Laboratory measures of behavior and brain activity point to quicker loss of perceptual memory in people with dyslexia. Neural responses in auditory and visual cortex that normally dampen with repetition return to baseline more rapidly, and perceptual distinctions remain less complex. Those altered dynamics can slow vocabulary growth and make it harder to refine the fine-grained categories that fluent reading depends on, especially as children are exposed to more varied input over time.
Understanding dyslexia through the lens of learning dynamics has practical implications for instruction and design. If perceptual traces decay faster, interventions might aim to strengthen retention windows or to structure experience so patterns are reinforced at the right pace. The linked article explores these ideas with behavioral, neural, and computational evidence and raises questions about how adjusting exposure and feedback could expand reading potential for more learners.

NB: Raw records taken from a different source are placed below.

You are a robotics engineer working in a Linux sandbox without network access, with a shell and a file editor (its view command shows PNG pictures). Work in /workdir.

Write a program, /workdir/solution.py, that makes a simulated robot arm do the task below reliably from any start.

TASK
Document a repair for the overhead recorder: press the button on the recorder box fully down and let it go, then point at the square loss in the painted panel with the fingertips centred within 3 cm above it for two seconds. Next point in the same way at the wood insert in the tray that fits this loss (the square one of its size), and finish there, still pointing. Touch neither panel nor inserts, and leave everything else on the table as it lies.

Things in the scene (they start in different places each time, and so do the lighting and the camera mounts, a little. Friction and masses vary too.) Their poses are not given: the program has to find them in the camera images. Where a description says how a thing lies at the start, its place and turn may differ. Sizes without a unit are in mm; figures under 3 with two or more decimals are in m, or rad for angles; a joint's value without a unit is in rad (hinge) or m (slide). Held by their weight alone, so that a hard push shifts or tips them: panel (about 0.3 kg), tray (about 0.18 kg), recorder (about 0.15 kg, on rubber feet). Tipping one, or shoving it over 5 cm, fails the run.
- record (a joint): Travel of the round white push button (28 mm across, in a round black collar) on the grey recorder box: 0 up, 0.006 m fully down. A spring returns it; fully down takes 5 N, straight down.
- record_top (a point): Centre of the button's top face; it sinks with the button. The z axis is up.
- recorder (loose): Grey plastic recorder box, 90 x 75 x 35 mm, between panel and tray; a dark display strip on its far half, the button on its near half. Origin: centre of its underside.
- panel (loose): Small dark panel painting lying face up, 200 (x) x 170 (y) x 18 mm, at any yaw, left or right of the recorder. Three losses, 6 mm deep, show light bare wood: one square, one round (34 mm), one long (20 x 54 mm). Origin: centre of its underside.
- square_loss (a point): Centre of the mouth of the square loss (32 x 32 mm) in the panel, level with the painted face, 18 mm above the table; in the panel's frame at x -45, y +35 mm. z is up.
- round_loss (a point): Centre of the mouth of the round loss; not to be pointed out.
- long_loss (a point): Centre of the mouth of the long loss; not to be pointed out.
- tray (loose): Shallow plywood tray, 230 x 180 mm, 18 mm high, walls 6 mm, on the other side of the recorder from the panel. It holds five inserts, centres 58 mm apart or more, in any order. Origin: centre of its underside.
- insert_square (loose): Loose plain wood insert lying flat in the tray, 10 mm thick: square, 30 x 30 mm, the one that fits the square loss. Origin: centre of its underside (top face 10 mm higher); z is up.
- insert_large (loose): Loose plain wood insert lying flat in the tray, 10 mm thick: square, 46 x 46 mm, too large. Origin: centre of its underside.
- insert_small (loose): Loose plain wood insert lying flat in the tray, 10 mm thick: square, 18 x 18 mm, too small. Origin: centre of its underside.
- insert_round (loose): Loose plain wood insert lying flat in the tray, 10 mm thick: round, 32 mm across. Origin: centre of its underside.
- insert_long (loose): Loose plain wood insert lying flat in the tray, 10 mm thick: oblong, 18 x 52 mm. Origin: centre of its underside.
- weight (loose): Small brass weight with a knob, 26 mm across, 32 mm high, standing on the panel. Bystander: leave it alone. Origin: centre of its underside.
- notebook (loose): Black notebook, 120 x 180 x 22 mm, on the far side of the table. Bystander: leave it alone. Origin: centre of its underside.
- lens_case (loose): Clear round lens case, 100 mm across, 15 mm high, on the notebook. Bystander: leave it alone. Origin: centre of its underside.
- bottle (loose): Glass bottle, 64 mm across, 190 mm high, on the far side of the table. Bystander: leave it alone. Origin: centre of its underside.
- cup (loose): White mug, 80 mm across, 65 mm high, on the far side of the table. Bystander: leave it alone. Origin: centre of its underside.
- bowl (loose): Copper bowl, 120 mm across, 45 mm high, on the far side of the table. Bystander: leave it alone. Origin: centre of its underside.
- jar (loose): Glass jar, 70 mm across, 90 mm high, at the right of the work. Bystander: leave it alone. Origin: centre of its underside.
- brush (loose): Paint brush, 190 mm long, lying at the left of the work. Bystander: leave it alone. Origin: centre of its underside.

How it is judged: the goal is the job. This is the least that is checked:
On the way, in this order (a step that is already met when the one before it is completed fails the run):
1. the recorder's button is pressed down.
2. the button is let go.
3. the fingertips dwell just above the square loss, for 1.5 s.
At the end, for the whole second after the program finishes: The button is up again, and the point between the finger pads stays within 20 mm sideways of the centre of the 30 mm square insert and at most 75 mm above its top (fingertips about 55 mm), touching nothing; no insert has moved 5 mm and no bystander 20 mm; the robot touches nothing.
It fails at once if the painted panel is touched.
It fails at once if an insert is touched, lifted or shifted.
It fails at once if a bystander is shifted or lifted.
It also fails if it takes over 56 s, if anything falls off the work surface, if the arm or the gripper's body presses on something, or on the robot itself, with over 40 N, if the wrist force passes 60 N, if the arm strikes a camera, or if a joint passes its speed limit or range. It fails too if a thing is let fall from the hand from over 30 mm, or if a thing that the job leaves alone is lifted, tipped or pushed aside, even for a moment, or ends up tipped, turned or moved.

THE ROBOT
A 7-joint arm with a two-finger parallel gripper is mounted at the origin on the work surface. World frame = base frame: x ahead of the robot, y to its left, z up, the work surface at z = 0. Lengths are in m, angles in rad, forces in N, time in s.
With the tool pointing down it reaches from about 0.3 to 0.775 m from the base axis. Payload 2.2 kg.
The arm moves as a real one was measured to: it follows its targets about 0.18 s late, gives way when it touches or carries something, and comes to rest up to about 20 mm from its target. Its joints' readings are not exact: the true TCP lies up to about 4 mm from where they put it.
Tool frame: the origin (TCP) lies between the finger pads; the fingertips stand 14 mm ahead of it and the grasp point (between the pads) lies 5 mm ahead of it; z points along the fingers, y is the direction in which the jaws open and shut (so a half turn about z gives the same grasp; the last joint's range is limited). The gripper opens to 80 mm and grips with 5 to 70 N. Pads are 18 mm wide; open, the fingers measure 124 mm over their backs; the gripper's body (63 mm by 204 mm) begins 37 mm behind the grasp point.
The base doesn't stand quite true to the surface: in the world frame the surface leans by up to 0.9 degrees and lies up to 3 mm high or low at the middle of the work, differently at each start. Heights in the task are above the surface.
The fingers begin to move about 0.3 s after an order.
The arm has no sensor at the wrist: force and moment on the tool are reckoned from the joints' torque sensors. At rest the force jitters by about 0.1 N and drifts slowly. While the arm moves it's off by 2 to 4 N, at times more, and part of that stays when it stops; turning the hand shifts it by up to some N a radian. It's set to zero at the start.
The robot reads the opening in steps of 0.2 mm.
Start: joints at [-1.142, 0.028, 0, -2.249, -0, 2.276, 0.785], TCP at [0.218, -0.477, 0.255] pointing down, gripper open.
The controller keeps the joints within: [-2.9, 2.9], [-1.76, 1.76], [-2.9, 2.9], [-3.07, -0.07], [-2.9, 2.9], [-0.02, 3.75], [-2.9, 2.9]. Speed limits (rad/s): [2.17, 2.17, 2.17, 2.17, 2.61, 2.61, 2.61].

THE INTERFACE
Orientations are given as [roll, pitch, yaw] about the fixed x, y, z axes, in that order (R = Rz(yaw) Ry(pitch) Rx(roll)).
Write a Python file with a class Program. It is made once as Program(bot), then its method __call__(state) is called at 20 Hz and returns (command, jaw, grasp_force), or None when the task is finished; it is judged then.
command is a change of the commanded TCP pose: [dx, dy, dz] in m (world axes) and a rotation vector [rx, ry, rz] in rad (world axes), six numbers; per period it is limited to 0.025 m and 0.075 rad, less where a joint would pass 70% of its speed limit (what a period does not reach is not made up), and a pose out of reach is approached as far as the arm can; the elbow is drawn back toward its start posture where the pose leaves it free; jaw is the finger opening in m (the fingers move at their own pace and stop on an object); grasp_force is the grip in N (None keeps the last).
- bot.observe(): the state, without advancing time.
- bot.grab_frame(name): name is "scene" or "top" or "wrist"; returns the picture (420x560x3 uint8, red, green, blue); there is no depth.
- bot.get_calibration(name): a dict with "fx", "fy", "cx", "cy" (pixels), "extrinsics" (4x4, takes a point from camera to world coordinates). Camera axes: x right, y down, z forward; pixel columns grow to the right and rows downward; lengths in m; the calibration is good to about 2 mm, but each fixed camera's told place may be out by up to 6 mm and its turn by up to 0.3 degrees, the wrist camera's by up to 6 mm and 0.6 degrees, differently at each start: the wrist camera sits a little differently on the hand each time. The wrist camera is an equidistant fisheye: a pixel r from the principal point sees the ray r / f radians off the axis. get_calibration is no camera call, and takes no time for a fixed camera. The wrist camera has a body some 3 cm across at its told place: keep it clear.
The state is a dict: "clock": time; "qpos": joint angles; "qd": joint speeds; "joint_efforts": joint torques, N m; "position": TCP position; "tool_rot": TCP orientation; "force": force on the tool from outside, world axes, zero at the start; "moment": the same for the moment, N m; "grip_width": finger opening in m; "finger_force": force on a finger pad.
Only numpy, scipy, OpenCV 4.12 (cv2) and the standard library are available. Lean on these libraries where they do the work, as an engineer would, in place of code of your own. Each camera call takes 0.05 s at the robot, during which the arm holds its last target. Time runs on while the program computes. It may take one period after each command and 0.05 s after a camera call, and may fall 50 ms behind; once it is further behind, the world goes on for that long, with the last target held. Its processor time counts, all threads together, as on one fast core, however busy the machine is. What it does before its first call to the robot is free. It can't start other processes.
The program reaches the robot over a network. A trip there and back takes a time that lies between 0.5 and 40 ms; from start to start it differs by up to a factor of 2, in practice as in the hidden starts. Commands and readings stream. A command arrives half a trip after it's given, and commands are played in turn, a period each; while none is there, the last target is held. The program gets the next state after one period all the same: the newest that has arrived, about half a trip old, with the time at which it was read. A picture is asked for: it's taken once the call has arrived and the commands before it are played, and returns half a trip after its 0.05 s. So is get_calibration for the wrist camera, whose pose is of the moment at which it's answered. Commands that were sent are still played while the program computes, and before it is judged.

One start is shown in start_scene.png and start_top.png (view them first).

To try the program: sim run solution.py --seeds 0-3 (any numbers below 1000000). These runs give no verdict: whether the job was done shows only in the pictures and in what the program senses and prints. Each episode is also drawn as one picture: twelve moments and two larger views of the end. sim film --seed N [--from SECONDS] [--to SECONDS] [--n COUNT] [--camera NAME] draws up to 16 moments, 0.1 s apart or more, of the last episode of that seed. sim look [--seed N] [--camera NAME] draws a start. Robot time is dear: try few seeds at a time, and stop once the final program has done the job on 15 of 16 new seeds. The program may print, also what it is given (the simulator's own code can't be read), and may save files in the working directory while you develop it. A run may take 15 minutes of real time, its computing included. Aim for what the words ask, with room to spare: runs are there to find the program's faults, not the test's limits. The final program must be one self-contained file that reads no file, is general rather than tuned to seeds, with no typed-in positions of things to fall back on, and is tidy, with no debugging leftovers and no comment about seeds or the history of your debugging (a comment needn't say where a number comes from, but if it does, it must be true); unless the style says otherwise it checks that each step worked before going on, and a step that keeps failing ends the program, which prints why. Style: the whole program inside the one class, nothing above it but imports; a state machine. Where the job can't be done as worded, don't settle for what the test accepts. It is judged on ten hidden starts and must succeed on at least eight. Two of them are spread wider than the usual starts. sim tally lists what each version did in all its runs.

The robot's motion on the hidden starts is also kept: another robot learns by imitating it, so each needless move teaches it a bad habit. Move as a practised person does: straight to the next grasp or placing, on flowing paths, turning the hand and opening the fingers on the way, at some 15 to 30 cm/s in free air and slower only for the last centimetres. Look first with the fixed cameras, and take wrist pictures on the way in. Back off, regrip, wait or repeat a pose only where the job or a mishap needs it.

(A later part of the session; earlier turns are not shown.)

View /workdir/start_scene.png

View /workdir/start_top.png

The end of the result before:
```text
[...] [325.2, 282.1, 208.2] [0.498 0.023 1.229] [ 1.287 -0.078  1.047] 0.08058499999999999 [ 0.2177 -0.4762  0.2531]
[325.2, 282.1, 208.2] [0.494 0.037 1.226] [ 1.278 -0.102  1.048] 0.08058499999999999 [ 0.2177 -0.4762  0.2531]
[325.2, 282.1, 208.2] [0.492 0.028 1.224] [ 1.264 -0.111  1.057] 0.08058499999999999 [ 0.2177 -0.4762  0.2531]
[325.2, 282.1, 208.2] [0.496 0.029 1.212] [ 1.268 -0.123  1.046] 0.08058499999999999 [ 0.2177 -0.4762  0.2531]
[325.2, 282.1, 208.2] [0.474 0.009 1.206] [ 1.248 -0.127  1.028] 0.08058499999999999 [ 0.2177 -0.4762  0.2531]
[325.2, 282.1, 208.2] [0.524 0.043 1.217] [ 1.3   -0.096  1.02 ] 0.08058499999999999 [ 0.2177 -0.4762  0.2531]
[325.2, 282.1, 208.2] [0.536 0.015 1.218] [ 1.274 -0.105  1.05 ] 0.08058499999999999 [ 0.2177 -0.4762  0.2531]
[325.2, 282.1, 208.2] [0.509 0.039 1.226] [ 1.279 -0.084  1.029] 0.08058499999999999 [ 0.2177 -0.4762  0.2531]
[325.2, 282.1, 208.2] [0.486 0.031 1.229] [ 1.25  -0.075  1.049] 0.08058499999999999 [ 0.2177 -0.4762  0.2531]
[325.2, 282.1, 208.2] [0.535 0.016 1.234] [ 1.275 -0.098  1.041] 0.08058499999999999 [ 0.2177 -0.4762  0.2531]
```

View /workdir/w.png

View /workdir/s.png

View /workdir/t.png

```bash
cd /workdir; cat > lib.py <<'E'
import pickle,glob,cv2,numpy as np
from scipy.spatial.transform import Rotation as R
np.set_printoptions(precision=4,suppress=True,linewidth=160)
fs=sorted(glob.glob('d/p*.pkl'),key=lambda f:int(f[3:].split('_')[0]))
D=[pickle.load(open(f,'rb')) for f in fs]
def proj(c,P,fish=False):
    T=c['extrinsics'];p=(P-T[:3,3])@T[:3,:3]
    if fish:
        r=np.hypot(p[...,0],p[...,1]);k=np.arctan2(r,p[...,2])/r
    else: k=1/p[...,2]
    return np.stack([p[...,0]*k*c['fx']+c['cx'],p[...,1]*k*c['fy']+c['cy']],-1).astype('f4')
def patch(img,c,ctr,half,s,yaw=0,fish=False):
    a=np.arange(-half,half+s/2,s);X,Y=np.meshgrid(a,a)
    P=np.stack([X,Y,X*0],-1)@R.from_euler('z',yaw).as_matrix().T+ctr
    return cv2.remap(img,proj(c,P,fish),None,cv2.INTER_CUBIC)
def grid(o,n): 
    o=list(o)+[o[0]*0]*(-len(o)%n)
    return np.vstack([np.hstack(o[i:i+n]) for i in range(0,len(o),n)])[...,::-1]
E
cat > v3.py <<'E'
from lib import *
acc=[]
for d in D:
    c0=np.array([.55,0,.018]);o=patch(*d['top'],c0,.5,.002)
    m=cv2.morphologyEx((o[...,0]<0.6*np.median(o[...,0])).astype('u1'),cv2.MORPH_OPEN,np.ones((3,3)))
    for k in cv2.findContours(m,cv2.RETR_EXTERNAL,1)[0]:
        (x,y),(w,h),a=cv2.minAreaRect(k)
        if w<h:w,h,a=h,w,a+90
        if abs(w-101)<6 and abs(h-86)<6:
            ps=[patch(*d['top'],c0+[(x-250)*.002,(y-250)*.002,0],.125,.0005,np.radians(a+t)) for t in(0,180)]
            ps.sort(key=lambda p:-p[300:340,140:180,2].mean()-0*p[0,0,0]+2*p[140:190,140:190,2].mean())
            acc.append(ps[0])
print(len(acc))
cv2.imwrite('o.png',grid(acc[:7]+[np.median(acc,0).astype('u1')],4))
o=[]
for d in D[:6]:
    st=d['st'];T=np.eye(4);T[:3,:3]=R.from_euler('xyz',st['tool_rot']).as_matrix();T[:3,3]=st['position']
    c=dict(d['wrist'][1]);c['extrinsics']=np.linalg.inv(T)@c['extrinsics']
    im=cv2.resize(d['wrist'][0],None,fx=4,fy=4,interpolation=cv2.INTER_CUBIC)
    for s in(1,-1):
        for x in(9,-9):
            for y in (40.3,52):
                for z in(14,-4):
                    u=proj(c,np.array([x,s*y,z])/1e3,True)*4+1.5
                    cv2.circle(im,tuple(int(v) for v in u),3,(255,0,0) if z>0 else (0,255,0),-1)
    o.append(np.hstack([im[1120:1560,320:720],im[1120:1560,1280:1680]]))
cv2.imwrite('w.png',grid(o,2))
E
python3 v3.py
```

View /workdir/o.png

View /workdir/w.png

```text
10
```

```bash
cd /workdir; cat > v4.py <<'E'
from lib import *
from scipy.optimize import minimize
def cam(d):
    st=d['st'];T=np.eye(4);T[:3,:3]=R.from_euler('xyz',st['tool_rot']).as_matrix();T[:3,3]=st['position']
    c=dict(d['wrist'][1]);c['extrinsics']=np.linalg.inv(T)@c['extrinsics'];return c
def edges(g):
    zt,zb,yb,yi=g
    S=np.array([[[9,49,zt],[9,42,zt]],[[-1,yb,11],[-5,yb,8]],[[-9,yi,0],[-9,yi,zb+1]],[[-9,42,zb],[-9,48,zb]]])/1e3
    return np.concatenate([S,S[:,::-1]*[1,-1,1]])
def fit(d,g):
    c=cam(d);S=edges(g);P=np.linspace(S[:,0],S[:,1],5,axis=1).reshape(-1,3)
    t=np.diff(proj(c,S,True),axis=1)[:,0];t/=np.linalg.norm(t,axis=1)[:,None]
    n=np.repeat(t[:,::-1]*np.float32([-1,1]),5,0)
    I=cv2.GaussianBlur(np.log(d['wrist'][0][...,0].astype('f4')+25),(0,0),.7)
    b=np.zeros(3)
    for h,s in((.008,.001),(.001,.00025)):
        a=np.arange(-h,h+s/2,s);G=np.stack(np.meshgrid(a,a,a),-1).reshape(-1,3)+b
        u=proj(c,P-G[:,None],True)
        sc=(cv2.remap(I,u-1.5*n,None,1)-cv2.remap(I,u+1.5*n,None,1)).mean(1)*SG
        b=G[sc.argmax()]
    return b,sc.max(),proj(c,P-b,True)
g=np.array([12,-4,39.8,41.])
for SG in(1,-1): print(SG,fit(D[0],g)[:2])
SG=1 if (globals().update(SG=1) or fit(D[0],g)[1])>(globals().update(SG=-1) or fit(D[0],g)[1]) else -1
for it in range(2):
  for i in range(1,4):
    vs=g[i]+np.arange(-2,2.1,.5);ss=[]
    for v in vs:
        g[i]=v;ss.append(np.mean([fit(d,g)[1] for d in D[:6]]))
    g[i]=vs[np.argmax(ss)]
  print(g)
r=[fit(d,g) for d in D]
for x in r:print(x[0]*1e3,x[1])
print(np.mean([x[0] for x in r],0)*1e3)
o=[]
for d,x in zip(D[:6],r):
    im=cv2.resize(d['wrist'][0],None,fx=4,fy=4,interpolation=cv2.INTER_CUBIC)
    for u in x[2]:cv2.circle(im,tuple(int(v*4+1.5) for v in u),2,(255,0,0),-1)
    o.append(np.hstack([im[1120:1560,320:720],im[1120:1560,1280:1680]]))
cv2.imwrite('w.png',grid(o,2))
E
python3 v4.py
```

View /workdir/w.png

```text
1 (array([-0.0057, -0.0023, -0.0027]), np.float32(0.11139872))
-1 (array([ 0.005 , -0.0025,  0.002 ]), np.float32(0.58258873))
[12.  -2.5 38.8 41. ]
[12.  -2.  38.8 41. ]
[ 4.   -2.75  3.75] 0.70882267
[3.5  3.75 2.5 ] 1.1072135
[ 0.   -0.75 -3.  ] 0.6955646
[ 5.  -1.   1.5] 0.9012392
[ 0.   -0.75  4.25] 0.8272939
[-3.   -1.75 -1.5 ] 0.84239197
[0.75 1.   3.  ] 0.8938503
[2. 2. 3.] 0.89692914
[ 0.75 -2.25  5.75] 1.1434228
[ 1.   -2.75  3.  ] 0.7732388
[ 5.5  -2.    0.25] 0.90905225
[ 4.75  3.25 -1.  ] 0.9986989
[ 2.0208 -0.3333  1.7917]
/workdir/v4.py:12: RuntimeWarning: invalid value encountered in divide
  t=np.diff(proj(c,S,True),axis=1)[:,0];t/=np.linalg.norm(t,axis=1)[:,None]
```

The basic mechanisms that underlie developmental dyslexia – a difficulty in acquiring reading expertise – are still debated. We propose that such difficulties should be understood within the broad framework of learning and skill acquisition. Behavioral and neural studies, as well as computational analyses, imply that acquiring expertise has atypical dynamics in dyslexia, largely due to reduced perceptual memory, which is manifested in faster decay of perceptual traces of both speech and non-speech stimuli. This faster behavioral decay is associated with faster decay of neural adaptation to stimulus regularities in perceptual cortices. We propose that these atypical dynamics lead to a slower accumulation of language statistics, manifested in reduced complexity of perceptual categories, slower acquisition of words, and – counterintuitively – larger relative difficulties as exposure to stimuli grows.